Figure 5. Eighteen-month Outcome

Panels A–B: Kaplan-Meier curves illustrating AF/AT recurrence rates after a single procedure (A) and after multiple procedures (B) in the study population and the validation set.

Figure 6. Signal Analysis

Panel A: Pie chart of the surface area of fractionated electrograms tagged with the CARTO algorithm (auto-CFAEs) in dispersion (red) and non-dispersion (blue) regions. CFAEs: complex fractionated atrial electrograms. Panels B–G: Off-line analysis of electrograms from dispersion areas and from non-dispersed regions; comparison between dispersion areas (red), dispersion areas at which AF terminated (red, shaded T) and non-dispersed regions (blue).Panel E: Cycle length. Panel F: Voltage amplitude Panel G: Rotations. Panel H: Presence of continuous CFAEs. Panel I: Duration spatio-temporal dispersion/2.5 sec. Panel J: Ratio spatio-temporal dispersion/AFCL. Mean + SE; *: p<0.05; ***: P<0.01; +++ p: <0.05 (Kruskal-Wallis), n = 20 patients; n = 68 and n = 35 dispersion areas and non-dispersed regions, respectively.
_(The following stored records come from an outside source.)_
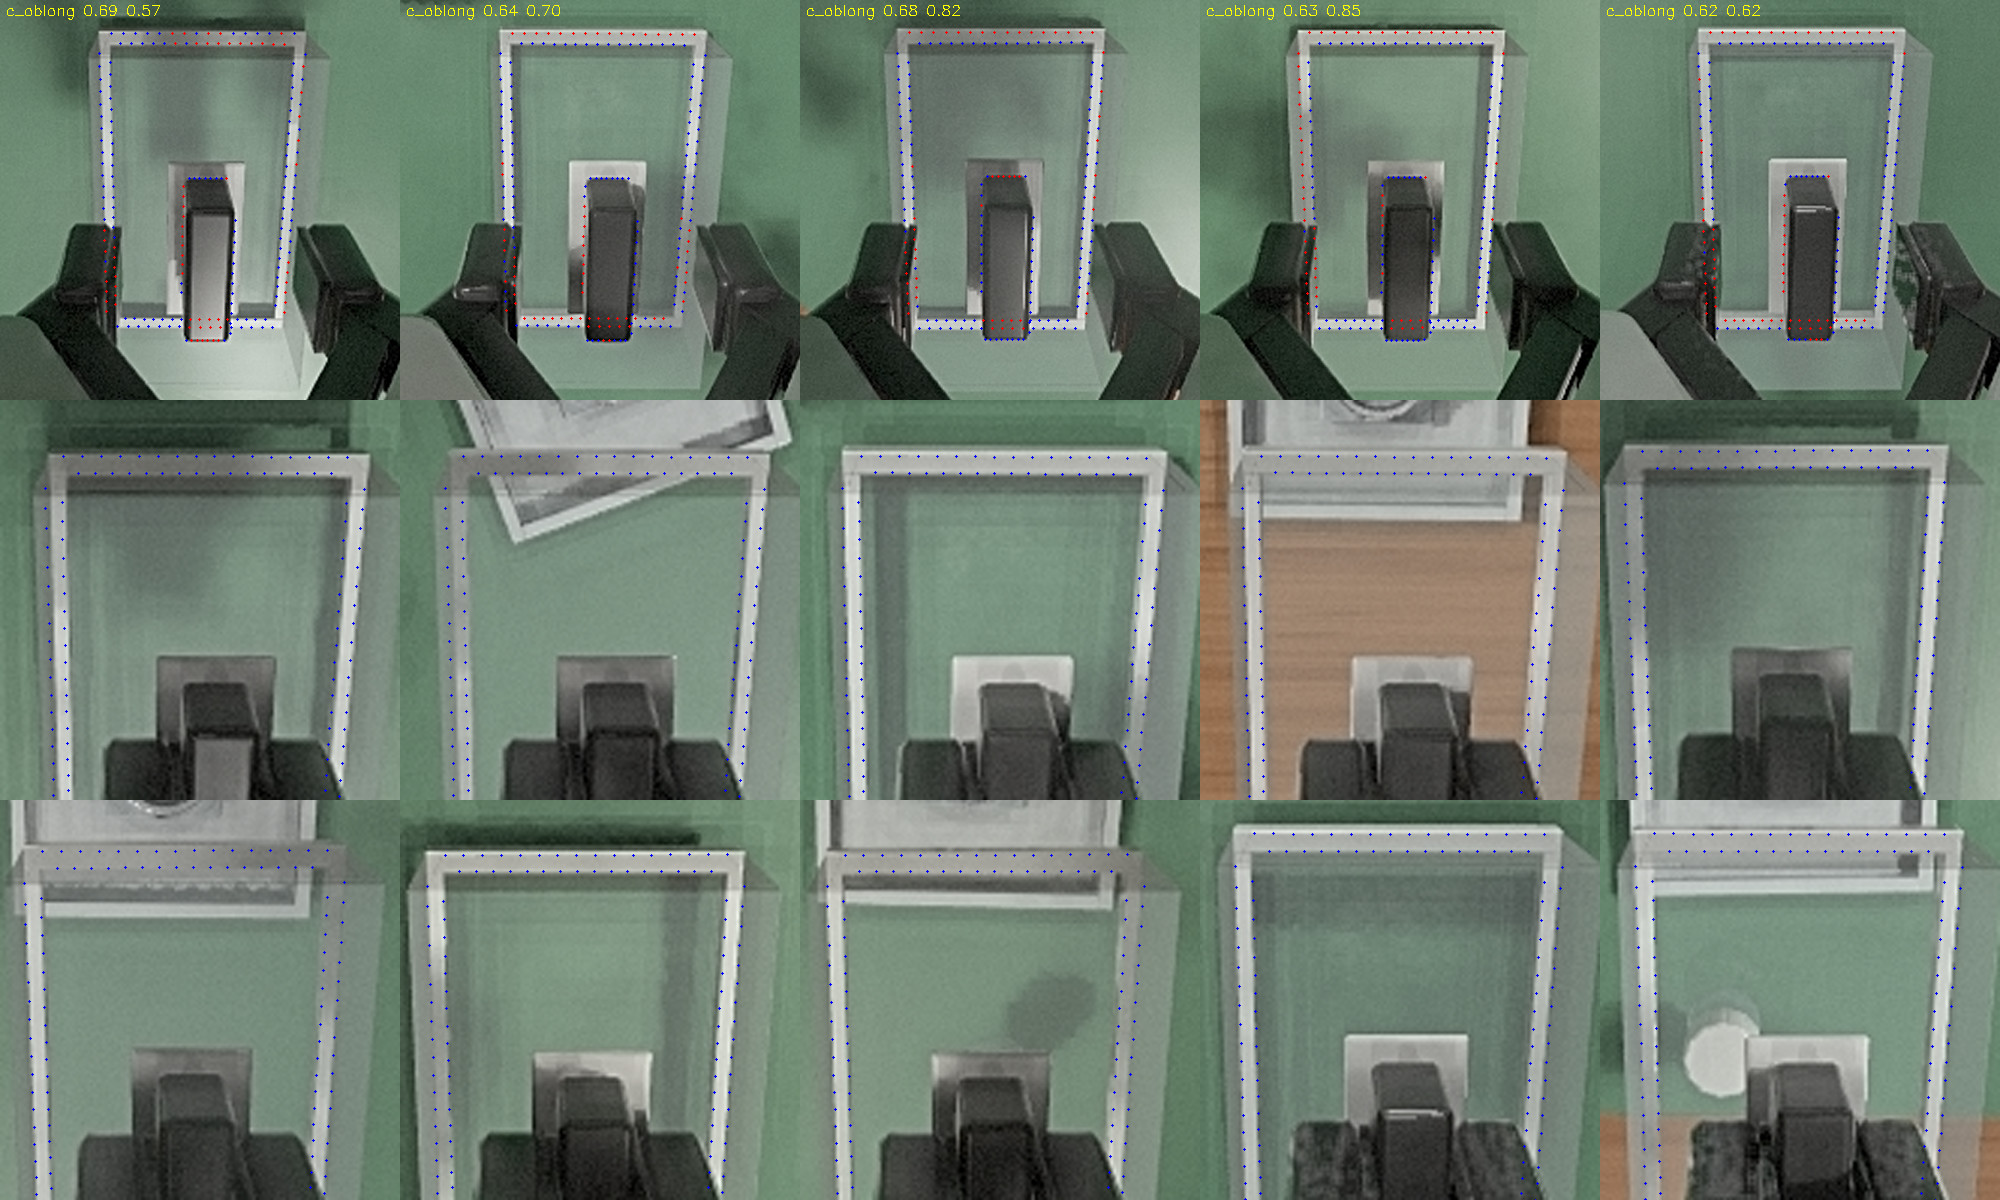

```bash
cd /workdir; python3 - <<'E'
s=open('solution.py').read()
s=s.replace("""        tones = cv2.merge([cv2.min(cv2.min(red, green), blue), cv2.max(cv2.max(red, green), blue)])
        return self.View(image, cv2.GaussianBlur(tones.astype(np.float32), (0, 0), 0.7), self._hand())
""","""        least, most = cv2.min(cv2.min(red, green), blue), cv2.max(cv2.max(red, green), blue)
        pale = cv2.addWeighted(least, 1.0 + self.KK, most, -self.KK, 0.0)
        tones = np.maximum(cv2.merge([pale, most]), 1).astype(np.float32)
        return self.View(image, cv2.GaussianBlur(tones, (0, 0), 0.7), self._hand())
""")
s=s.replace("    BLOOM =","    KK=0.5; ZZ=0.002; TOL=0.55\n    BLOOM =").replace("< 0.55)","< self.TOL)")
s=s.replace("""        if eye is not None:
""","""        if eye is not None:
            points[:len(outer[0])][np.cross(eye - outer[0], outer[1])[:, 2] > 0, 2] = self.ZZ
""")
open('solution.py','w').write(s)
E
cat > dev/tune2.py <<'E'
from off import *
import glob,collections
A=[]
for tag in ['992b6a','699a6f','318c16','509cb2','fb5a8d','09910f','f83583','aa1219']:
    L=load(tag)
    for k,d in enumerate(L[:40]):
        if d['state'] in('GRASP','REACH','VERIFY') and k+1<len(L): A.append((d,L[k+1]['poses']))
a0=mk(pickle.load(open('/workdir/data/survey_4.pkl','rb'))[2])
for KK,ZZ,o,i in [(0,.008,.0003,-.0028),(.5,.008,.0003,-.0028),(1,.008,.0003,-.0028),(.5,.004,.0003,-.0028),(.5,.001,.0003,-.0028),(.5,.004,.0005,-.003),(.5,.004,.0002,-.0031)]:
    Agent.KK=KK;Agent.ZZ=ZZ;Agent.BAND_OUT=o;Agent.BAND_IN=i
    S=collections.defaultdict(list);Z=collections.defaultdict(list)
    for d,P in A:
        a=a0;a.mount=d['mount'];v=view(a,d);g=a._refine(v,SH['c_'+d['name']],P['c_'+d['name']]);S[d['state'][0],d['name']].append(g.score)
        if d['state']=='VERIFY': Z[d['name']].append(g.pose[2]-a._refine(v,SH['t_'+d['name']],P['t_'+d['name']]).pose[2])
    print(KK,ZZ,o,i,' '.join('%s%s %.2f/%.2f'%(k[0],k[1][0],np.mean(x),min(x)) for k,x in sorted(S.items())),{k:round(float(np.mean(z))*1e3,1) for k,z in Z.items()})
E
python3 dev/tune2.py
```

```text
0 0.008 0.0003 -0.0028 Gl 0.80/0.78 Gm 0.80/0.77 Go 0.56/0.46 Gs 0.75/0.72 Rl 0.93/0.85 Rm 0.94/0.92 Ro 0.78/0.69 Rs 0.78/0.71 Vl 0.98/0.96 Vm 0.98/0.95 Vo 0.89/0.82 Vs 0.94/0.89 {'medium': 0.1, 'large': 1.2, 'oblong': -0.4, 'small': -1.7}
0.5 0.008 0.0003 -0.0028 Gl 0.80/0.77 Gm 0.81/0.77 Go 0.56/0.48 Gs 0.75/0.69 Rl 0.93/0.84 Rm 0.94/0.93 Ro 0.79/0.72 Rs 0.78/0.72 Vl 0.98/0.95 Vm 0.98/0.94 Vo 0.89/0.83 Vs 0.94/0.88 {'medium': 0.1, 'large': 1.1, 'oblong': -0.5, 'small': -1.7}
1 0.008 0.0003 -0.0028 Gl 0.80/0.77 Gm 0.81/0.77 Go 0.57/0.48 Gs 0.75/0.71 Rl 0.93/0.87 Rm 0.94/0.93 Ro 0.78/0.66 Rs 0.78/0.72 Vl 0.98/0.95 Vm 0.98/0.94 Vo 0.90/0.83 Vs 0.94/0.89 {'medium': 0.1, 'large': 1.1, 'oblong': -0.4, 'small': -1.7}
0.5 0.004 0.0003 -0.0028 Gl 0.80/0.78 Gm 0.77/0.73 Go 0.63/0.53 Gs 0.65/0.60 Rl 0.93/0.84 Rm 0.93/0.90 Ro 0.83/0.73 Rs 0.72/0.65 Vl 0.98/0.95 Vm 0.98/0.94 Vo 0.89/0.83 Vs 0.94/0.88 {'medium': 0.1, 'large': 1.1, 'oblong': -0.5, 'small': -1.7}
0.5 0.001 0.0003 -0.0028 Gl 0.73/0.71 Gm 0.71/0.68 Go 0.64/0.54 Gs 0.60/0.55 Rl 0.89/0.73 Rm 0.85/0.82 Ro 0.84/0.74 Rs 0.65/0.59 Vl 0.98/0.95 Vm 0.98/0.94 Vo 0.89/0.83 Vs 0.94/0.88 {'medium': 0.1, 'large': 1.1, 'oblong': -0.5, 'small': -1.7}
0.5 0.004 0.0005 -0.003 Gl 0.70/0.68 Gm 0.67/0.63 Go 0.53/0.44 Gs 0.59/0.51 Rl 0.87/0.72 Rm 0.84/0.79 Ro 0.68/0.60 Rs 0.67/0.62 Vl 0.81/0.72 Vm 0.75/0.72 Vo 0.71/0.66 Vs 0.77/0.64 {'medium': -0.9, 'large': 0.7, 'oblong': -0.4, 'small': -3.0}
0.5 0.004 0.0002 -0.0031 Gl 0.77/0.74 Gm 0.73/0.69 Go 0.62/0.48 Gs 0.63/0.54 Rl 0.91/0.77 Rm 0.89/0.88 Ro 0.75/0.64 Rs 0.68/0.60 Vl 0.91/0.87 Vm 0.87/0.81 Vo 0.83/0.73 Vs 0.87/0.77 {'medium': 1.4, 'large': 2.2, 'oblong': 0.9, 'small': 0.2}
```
Figure 7. Numerical Simulations

Panel A: Human atrial model, homogeneous substrate: the virtual PentaRay is positioned at the center of the driver. The aspect of the pseudo-multipolar electrograms is one of spatio-temporal dispersion, reminiscent of patients’ dispersion areas. Panel B: Human atrial model, homogeneous substrate: The virtual PentaRay is positioned at the periphery of the driver in a region activated at a slow frequency of excitation. Panel C: Interstitial fibrosis condition (myocyte-myofibroblast ratio: 0.5). The pseudo-multipolar electrograms exhibit a large spatio-temporal dispersion. See also supplemental movies 1 and 2. The VAVmax amongst the 10 pseudo-bipoles of the virtual Pentarray was collected at each time point to form a new time-series VAVp. Histograms of the distribution of VAVp values are presented in bins of 0.1 mV. Low VaVp values are underrepresented in the driver regions while they are predominant in bystander regions (red dashed line).

Figure 8. Optical Mapping

Pseudo-multipolar single-pixel time series obtained from an optical mapping experiment in a left--atrial-scar heart. In the RA, planar-like waves yield little tempo-spatial dispersion (RA, left panels). In regards of a LA driver (right panels), however, aspects reminiscent of patients’ spatio-temporal dispersion are seen (see also supplemental movie 2). Panel A: Optical movie snapshots during AF. Panel B: Pseudo-bipolar electrograms. Panel C: VAVp time series. Panel D: Histograms of the distribution of VAVp values. VAVp: see legend of Figure 7. Low VaVp values are underrepresented in the driver region (LA) while they are predominant in the RA bystander region.